Spring 2019–Winter 2020

Beige Stage

How Technicolor invented the Hollywood palette

Sasha Archibald

Technicolor dye formula tests, 1938. Courtesy Eastman Museum.

“I am not very fond of Color,” announces Roland Barthes in his meditation on photography and affect, Camera Lucida. Barthes’s hesitancy is one of the least idiosyncratic aspects of the book; he shares his chromatic reservations with Western European culture in general, and intellectuals in particular. Two centuries ago, Goethe famously spoke of “people of refinement” who were inclined to “banish [color] altogether from their presence,” and little has changed since.[1] Black clothing and white interiors still signal sophisticated taste. A slip of turquoise may be fashionable, but a riot of purple and yellow is not. This collective aversion to bright color constitutes what anthropologist Michael Taussig calls “cultural chromophobia,” a phenomenon that he argues represents the vestiges of colonialism.[2] Indeed, Goethe wrote that in contrast to “people of refinement,” those who have a “predilection for vivid colours” are “savage nations, uneducated people, and children.”[3] Taussig tries to tease out how prejudice comes to be described as taste, but it’s a difficult task. Our notion of what is gaudy and what is not seems beyond reproach.

Chromophobia is evident everywhere in the history of color photography and color film. Color images are now standard, but their emergence was not particularly welcomed; an appetite for color had to be coaxed and cultivated. The Lumière brothers were astonished that their black-and-white moving images attracted more interest than their color photography, and when color photographs—from a variety of fields, including fashion, advertising, and documentary—finally made their way into the Museum of Modern Art in 1950, the exhibition had the opposite effect to what its curator, Edward Steichen, intended. Rather than herald color’s expanding relevance, “Color Photography”hardened the argument against it. “The show,” writes art historian Kevin Moore, “only emphasized what was commonly believed: color was a commercial and amateur medium not suitable for art.”[4] Almost twenty years later, in 1969, Walker Evans was still describing color photography as “vulgar.”[5]

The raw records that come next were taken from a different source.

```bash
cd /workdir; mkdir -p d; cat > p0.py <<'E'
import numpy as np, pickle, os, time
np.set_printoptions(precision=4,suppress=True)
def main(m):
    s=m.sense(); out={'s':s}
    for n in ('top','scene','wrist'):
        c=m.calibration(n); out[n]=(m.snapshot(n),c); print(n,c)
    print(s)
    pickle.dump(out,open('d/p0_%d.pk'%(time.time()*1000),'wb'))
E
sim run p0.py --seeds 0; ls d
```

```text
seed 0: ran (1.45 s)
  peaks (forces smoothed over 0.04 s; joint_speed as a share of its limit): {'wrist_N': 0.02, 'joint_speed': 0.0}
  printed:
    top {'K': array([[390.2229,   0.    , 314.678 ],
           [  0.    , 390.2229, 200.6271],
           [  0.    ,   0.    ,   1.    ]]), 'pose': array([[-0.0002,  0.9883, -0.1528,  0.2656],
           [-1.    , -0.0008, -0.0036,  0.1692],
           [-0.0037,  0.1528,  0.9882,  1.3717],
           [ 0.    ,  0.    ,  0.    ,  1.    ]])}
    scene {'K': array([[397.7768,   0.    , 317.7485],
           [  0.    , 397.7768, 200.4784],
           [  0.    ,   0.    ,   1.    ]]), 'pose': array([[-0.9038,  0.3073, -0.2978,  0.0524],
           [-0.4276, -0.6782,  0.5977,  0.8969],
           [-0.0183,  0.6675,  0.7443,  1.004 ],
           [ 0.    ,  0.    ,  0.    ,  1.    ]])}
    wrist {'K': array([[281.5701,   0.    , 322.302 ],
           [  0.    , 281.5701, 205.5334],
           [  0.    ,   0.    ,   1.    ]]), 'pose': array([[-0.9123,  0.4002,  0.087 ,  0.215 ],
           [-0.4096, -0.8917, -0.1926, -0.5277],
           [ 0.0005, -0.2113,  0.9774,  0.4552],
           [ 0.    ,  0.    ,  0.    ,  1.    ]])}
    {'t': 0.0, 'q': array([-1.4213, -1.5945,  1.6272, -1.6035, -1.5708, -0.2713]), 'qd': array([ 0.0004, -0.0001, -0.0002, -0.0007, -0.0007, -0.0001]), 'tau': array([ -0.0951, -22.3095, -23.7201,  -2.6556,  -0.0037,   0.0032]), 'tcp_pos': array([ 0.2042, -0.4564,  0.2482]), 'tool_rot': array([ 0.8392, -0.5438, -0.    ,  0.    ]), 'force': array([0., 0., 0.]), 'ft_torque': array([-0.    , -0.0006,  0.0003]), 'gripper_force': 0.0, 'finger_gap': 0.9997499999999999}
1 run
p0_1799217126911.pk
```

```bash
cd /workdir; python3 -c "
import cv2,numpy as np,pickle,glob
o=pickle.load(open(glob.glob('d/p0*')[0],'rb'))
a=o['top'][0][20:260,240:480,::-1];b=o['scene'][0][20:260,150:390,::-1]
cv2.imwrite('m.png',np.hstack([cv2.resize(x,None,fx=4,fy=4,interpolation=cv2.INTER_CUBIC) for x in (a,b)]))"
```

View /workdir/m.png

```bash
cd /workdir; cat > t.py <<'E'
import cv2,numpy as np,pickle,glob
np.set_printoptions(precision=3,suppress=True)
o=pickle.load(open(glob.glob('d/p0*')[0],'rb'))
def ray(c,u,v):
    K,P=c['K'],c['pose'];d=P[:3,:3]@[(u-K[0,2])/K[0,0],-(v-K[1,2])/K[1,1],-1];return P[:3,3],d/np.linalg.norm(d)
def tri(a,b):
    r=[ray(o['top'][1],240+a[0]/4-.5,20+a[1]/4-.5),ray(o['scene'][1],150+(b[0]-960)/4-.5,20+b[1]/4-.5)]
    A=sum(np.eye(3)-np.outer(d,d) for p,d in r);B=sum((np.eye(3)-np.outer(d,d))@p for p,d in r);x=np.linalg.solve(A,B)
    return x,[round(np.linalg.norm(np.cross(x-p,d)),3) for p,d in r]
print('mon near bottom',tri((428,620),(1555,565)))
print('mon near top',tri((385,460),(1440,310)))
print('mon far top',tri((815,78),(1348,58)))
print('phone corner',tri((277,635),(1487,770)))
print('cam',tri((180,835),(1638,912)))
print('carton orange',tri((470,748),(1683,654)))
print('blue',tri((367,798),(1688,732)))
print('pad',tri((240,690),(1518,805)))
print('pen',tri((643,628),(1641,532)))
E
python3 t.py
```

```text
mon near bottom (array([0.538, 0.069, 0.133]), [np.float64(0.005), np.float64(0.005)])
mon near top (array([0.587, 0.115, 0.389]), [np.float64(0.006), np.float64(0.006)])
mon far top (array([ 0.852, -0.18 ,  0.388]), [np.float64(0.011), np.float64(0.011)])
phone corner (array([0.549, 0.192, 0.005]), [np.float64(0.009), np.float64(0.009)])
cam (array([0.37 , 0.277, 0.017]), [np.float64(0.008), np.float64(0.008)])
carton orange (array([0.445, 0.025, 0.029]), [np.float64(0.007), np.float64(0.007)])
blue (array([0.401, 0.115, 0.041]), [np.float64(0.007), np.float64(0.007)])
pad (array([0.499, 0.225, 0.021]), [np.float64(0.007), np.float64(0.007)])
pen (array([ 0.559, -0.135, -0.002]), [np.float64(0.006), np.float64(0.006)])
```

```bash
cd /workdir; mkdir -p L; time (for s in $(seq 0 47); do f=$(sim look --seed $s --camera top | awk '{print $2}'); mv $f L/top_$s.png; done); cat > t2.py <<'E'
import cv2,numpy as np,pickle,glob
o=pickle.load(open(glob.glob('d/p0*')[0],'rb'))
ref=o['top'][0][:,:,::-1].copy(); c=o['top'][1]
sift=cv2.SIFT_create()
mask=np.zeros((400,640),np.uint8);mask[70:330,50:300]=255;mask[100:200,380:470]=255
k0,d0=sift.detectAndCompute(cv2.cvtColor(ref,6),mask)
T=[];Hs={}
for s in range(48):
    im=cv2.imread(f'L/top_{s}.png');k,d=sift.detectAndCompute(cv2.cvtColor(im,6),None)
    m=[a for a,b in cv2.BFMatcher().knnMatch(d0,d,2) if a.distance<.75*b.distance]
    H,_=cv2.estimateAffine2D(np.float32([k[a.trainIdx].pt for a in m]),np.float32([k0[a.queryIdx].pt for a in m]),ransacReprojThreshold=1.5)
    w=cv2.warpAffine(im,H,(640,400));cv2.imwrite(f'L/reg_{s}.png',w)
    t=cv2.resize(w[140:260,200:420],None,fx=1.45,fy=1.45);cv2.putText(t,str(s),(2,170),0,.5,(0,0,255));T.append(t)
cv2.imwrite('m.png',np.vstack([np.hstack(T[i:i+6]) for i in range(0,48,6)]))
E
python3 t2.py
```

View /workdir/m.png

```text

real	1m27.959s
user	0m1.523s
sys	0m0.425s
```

The dynamic was the same in the case of color film. Its inventors assumed that their task was to create a workable technology. But even when the technology was in place, audiences were largely uninterested, if not hostile. The first color films were marketed as if color was its own genre—as if someone would seek out a color film on Friday and a Western on Saturday. It turned out that color was not the draw its inventors expected. Color was acceptable for scenics and cartoons, but in full-length narrative films, it was thought to strain the eyes, cause headaches, and, above all, represent poor taste. One small-town theater owner in Oregon reported to his distributor that his audience could handle just one color picture a year. The company that eventually became synonymous with color film achieved success only after addressing the ways in which color seemed to disrupt, rather than enhance, the pleasures of cinema. Until then, film was by definition black and white, and color a self-aggrandizing interloper. This is the story of how one company single-handedly assuaged our chromophobia and changed the history of aesthetics.